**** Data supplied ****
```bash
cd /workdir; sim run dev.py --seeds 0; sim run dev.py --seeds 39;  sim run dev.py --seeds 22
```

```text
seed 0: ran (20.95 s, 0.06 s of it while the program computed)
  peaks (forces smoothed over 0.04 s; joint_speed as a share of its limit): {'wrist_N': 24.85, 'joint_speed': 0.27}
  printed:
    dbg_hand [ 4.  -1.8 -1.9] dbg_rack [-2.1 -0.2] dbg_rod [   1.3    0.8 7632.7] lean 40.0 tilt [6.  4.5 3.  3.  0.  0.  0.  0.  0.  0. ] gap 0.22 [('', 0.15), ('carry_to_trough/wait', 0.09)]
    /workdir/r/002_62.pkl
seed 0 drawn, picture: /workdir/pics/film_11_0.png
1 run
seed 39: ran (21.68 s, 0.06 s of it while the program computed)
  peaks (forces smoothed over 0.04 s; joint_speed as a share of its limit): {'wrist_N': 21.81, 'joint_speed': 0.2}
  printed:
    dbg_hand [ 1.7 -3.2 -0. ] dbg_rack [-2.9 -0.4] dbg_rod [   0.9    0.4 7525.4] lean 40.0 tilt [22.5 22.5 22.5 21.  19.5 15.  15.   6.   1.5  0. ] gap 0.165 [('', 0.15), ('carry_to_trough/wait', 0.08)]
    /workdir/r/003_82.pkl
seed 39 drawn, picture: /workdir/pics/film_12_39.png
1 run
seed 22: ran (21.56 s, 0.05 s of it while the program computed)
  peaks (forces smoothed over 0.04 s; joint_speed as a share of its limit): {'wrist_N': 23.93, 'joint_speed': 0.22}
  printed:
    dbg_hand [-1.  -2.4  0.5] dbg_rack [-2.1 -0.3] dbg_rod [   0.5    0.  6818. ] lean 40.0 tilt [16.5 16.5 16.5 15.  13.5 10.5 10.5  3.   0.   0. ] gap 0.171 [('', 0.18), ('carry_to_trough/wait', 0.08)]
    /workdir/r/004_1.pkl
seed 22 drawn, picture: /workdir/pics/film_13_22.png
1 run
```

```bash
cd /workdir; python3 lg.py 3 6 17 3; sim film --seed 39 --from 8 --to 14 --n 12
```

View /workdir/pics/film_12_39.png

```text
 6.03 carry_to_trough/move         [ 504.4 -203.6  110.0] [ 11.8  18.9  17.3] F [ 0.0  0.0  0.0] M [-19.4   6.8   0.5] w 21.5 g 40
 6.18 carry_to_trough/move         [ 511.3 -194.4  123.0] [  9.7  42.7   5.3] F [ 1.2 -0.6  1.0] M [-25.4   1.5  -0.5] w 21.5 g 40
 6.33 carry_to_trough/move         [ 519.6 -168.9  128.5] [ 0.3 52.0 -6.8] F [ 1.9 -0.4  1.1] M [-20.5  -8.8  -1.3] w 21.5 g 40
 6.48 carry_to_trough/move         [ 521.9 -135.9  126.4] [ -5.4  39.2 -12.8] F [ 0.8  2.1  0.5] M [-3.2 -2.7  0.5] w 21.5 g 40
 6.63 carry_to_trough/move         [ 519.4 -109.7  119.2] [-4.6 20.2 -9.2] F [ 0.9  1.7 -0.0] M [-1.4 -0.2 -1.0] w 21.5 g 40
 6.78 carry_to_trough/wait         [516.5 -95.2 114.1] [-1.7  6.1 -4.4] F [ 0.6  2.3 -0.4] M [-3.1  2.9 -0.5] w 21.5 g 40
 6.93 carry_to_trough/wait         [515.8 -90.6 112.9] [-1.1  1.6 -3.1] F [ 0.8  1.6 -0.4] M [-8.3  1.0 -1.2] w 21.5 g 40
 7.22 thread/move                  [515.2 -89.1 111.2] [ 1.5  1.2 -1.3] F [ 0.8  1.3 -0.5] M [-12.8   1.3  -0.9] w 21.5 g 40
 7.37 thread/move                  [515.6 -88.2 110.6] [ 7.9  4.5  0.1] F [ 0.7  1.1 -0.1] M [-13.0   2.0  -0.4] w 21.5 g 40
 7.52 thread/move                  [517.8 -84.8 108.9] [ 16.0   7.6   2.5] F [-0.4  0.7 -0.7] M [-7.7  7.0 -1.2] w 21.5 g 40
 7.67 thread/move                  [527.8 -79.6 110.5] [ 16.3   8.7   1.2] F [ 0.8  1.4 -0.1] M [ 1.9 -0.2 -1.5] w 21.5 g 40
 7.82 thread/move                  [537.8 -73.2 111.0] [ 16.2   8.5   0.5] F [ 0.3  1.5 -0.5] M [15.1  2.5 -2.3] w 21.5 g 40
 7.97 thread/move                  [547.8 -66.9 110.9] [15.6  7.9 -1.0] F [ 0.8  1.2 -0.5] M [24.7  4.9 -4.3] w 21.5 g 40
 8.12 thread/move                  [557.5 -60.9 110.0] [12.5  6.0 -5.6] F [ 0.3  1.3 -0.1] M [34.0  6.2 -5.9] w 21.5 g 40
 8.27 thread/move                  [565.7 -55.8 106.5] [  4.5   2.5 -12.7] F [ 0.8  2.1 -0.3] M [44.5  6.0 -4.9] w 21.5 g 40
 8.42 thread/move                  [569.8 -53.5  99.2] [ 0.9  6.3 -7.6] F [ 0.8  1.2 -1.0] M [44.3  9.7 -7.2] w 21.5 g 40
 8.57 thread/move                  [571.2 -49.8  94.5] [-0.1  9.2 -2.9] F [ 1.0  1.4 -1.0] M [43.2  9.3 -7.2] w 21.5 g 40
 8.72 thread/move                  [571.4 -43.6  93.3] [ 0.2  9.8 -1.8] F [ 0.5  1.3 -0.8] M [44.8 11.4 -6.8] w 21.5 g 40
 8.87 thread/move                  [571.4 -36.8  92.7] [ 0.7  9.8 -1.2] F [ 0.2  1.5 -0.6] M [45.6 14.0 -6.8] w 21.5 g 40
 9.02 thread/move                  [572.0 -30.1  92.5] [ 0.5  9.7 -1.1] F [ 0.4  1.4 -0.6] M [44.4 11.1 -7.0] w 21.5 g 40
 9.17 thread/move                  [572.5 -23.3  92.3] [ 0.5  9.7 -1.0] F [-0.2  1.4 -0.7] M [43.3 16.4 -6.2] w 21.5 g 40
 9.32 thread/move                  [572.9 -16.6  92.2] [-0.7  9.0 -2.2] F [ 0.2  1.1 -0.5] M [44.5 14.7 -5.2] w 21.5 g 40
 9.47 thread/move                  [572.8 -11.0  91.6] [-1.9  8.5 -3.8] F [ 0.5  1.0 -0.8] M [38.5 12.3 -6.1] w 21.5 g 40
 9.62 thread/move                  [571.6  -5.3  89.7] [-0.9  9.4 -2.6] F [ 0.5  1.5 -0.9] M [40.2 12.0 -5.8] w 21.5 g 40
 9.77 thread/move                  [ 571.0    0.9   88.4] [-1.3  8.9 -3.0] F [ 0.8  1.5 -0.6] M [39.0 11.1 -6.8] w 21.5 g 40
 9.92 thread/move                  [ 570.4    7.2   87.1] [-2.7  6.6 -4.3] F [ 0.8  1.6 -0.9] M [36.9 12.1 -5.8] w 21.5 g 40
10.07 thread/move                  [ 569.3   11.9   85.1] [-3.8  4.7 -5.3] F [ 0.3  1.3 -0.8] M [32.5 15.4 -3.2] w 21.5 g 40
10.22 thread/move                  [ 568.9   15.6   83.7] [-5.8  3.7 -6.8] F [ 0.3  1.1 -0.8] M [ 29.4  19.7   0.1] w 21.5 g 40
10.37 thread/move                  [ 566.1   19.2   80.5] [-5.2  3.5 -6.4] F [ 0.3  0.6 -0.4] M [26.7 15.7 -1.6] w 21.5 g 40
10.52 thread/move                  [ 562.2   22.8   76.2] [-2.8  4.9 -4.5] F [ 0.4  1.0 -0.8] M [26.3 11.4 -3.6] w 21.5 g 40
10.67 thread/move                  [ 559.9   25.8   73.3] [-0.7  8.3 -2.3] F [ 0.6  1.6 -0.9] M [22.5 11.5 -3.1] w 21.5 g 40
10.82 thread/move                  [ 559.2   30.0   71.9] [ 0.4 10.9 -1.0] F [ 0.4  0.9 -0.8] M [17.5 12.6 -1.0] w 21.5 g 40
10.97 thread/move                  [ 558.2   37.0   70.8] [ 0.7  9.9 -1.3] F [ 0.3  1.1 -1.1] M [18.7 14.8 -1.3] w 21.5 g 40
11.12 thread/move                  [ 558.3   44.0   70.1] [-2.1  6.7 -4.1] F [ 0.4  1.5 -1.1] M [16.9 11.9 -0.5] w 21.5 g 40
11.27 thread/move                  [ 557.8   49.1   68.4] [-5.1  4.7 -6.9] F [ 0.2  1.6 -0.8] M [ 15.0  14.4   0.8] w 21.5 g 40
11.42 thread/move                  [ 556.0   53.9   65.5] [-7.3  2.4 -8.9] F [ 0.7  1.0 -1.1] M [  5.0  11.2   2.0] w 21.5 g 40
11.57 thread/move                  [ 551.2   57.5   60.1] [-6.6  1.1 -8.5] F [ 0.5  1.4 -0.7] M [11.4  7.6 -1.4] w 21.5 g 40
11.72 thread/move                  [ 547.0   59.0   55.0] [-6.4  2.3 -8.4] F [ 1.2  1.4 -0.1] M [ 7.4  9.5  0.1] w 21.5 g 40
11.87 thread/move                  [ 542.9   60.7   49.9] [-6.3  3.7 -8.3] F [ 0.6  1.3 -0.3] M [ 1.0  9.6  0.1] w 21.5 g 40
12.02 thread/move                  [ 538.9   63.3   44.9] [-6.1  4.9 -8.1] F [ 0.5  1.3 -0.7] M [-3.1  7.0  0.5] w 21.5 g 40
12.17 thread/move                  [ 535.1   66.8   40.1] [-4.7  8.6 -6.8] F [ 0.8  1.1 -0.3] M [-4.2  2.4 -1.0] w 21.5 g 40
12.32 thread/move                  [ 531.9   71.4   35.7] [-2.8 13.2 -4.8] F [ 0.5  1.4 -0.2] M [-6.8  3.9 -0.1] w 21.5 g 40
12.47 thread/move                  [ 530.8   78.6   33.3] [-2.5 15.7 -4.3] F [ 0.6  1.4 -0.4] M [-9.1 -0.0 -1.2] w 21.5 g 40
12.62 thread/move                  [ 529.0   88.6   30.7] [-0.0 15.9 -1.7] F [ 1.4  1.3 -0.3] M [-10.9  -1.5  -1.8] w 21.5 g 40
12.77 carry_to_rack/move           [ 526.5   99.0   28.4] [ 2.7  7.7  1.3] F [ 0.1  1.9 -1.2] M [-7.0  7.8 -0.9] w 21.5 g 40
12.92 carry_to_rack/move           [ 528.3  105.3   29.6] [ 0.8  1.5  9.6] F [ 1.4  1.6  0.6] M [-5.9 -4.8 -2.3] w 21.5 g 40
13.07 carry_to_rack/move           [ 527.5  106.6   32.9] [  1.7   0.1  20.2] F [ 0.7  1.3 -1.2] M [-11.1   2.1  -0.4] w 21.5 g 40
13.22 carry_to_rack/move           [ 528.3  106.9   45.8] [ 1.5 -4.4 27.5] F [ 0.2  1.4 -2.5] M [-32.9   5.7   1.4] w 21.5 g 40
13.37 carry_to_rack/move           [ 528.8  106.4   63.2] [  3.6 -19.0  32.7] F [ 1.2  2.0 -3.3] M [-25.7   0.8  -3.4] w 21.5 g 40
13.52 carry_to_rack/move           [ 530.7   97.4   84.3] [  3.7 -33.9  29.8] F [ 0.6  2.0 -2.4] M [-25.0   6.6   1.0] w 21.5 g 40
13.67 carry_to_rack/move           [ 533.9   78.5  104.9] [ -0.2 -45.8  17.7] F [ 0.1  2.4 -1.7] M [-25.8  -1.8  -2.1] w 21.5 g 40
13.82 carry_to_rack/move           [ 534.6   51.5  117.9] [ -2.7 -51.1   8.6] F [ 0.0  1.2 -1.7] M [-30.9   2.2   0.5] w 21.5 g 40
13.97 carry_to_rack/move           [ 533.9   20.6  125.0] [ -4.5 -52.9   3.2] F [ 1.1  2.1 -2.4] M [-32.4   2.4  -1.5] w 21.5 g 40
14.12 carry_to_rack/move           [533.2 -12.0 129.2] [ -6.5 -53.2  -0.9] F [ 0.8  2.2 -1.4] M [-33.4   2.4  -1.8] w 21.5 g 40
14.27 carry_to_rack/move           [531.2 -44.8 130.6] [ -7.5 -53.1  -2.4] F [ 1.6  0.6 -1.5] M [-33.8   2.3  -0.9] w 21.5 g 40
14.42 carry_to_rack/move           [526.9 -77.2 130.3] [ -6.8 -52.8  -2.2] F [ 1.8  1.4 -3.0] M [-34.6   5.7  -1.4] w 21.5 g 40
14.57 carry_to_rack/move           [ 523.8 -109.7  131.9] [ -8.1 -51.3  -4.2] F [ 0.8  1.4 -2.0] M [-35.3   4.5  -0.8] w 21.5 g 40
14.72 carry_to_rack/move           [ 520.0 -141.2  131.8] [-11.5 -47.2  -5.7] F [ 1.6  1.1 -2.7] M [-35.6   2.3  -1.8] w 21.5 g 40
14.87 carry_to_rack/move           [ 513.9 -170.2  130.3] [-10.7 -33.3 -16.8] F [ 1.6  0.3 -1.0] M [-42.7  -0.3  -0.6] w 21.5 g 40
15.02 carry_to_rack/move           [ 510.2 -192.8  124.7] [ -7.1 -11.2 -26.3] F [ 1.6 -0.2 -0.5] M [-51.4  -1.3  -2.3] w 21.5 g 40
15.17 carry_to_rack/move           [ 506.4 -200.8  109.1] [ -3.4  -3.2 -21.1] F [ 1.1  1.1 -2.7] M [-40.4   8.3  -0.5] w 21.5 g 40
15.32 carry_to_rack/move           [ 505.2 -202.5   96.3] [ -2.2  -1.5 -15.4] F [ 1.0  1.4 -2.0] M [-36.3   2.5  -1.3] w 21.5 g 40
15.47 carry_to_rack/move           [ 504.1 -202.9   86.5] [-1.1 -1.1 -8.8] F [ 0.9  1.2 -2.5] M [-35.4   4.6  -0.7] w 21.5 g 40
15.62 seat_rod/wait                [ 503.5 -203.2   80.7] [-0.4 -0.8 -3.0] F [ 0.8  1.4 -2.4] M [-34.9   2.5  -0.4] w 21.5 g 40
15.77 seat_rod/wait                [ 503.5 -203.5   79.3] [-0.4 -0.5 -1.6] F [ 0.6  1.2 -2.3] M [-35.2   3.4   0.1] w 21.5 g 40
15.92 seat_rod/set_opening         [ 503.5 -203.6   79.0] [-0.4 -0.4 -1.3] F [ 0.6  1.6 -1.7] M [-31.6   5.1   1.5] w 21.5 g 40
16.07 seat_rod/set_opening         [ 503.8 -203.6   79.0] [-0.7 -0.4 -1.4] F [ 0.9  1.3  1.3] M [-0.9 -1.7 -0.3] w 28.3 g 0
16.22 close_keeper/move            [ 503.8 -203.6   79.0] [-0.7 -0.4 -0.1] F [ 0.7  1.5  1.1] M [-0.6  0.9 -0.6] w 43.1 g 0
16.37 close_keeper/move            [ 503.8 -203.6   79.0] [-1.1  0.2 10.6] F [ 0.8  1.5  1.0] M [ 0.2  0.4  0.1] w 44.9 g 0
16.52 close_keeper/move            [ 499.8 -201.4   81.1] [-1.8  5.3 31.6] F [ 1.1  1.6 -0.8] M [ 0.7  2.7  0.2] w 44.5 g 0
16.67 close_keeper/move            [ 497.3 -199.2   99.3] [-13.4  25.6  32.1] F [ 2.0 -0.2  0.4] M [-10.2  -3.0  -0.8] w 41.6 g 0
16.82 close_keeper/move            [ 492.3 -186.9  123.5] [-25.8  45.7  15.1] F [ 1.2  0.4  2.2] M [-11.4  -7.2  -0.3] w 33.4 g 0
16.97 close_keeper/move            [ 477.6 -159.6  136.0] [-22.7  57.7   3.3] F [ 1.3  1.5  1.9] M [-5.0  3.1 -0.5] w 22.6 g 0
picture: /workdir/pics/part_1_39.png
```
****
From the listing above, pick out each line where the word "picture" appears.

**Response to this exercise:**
seed 0 drawn, picture: /workdir/pics/film_11_0.png
seed 39 drawn, picture: /workdir/pics/film_12_39.png
seed 22 drawn, picture: /workdir/pics/film_13_22.png
picture: /workdir/pics/part_1_39.png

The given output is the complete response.